13. In its judgment delivered on 4th February 2021, the trial court (T. A. Sitati, PM) noted that there was direct and overwhelming evidence that the complainant saw and interacted with the appellant that evening as he took her away into the bush; that the complainant knew him well as their neighbour; that the oral and medical evidence proved that the offence was committed by the appellant; and that his defence created no reasonable doubt against the prosecution case. Accordingly, the trial Magistrate convicted the appellant and sentenced him to life imprisonment.

14. Aggrieved by the trial Magistrate’s decision, the appellant moved to the High Court on appeal challenging his conviction and sentence. In his undated “Amended Grounds of Appeal”, the appellant faulted the trial magistrate for: not according him a fair trial; relying on contradictory, uncorroborated and inconsistent evidence; relying on the prosecution evidence without any substantial proof; not considering that the prosecution did not prove its case beyond reasonable doubt; and for dismissing his sworn defence.

15. In its judgment dated 13th February 2023, the High Court (S. M. Githinji, J.) found and held: that the prosecution established beyond reasonable doubt that the victim was aged 8 years at the time of the alleged defilement; that the complainant clearly expressed that the appellant inserted his penis into her vagina, which amounted to penetration; that the complainant’s evidence was corroborated by the evidence of her mother and the clinical officer who examined her; and that the appellant’s defence was a sham and an afterthought. Accordingly, the High Court upheld his conviction and sentence.

16. Dissatisfied with the learned Judge’s decision, the appellant moved to this Court on a second appeal challenging the learned Judge’s decision to uphold his conviction and sentence. In his undated “Grounds of Appeal”, the appellant faulted the learned Judge for: convicting him in the absence of any cogent and tangible evidence; relying on the evidence of a single witness; relying on contradictive, inconsistent and unsubstantiated witness accounts; failing to consider time spent in remand while on trial; and failing to consider his “unshaken” defence.

17. In addition to the grounds aforesaid, the appellant filed undated “Supplementary Grounds of Appeal” containing 7 grounds, namely that the 1st appellate court erred in law and fact for not considering: that his constitutional rights were not protected due to his long stay in custody contrary to the order of this Court; that the charge sheet was fatally defective; that his identification was not proven; that penetration was not established; that the prosecution did not prove its case beyond reasonable doubt; and that his defence was not considered.

18. In support of his 2nd appeal, the appellant filed undated written submissions citing 4 judicial authorities, namely: John Njeru v Republic [1980] KECA 18 (KLR) where this court held that a retrial should be ordered only when the original trial was illegal or defective; David Odhiambo & Another v Republic [2005] KECA 315 (KLR), submitting that the charge sheet in the initial trial was defective for omitting the word “unlawfully” and for not indicating his alias name “Waingo”; Republic v Turnbull (1976) 3 ALL 549, submitting that since the alleged defilement happened at night and in the bushes, the chances of his positive identification were minimal; and David Muturi Kamau v Republic [2015] eKLR, arguing that the prosecution must prove a criminal charge beyond reasonable doubt.

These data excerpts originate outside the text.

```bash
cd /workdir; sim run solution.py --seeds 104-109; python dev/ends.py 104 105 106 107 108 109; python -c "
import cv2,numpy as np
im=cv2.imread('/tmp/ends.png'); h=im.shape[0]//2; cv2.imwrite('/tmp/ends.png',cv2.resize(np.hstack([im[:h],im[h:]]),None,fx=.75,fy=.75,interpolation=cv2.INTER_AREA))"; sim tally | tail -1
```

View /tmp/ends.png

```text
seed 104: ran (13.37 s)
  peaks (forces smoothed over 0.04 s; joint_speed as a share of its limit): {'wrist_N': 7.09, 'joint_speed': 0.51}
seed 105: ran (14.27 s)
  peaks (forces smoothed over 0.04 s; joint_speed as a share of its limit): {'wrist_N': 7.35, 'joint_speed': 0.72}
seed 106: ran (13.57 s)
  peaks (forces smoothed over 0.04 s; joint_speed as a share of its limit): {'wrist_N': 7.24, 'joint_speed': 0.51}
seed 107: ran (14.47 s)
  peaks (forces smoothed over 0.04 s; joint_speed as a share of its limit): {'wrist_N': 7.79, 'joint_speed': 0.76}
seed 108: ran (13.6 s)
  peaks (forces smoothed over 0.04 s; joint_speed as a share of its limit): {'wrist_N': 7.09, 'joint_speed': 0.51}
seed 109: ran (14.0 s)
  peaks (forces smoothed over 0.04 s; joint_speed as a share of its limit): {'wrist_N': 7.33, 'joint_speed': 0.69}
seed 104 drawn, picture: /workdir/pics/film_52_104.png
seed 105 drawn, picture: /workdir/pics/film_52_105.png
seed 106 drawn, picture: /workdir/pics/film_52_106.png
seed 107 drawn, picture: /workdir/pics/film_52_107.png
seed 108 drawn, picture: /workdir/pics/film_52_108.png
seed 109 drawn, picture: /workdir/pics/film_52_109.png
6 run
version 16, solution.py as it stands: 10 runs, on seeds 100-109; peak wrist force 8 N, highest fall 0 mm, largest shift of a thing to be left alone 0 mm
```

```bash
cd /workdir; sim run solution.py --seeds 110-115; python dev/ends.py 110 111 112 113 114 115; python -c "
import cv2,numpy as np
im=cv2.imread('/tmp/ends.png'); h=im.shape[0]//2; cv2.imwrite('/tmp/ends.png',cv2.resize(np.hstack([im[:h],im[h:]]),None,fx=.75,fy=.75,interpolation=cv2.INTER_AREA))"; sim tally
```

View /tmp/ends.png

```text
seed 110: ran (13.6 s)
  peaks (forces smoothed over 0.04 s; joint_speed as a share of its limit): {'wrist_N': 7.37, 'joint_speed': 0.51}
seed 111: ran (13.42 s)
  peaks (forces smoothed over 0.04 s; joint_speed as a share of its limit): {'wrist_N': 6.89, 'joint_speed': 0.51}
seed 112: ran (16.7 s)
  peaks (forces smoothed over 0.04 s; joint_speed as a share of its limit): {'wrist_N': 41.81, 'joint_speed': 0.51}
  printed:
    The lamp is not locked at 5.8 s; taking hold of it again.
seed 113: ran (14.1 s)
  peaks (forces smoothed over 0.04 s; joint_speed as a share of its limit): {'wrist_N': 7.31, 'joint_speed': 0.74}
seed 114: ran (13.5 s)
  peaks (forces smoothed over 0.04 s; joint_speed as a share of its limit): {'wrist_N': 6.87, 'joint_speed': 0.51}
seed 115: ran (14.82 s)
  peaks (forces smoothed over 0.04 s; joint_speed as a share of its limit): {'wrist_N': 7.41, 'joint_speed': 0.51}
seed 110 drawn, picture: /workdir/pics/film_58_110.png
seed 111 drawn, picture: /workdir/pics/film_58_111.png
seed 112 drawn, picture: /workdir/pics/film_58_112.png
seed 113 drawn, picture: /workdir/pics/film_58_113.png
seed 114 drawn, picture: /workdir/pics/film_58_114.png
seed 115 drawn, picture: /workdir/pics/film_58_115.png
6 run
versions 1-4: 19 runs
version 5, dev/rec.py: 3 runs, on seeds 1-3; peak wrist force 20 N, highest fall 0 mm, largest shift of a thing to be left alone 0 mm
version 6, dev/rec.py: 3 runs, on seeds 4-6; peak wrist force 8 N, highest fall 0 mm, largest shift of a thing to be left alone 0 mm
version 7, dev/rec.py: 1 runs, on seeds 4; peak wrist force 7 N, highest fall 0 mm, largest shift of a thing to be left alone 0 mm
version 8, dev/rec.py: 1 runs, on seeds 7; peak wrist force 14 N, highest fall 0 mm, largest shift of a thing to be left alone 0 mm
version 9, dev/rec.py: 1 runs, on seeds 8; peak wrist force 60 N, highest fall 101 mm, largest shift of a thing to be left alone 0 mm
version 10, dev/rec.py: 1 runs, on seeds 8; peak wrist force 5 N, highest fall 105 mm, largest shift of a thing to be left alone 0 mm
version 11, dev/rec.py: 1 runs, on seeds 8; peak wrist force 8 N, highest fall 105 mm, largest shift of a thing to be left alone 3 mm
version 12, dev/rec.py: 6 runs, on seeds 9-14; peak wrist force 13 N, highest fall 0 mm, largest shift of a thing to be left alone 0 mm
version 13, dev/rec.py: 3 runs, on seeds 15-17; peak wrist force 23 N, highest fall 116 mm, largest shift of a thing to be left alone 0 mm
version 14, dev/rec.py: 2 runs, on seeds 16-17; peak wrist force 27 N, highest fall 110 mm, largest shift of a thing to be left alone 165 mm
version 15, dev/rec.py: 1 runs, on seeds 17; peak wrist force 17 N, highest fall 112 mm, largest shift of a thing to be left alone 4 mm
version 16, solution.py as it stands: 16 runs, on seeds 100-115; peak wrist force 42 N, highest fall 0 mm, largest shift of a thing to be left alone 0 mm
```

19. Opposing the appeal, the Prosecution Counsel, Mr. Martin Kariuki Nguthuko, filed written submissions and a List of Authorities dated 24th January 2025 citing 2 judicial authorities, namely: Moses Nato Raphael v Republic [2015] eKLR, submitting that this Court should consider matters of law only, unless it be shown that the two courts below considered matters of fact that should not have been considered, or that they failed to consider matters that they should have considered, or that they were plainly wrong in considering the evidence; and Sammy Charo Kirao v Republic [2020] eKLR, submitting that the act of sexual intercourse or penetration may be proved by direct or circumstantial evidence.

20. Our mandate on a second appeal, as is the one before us, is confined to matters of law by dint of section 361 of the Criminal Procedure Code. In Karingo vs. Republic [1982] KLR 213, the Court stated:“A second appeal must be confined to points of law and this Court will not interfere with concurrent findings of fact arrived at in the two courts below unless based on no evidence.”

21. Having carefully considered the record of appeal, the impugned judgment, the respective submissions and the law, we find that this appeal stands or falls on our holding on three intertwined points of law, namely: whether the appellant’s constitutional rights were not protected due to his long stay in custody contrary to the order of this Court; whether the prosecution proved its case beyond reasonable doubt; and whether his defence was considered.

22. The remaining grounds of appeal are founded purely on matters of factual evidence and new points of law raised on second appeal, which fall outside the mandate of this Court on second appeal. Consequently, we decline to re-open or re-examine them as they do not raise any points of law worthy of our pronouncement.

23. Our preceding observations are made on the authority of the case of Adan Muraguri Mungara v Republic [2010] eKLR where this Court set out the only circumstances under which it would disturb concurrent findings of fact by the two courts below in the following terms:“As this court has stated many times before, it has a duty to pay homage to concurrent findings of fact made by the two courts below unless such findings are based on no evidence at all or on a perversion of the evidence, or unless on the totality of the evidence, no reasonable tribunal properly directing itself would arrive at such findings. That would mean that the decision is bad in law, thus entitling this Court to interfere.” [Emphasis added]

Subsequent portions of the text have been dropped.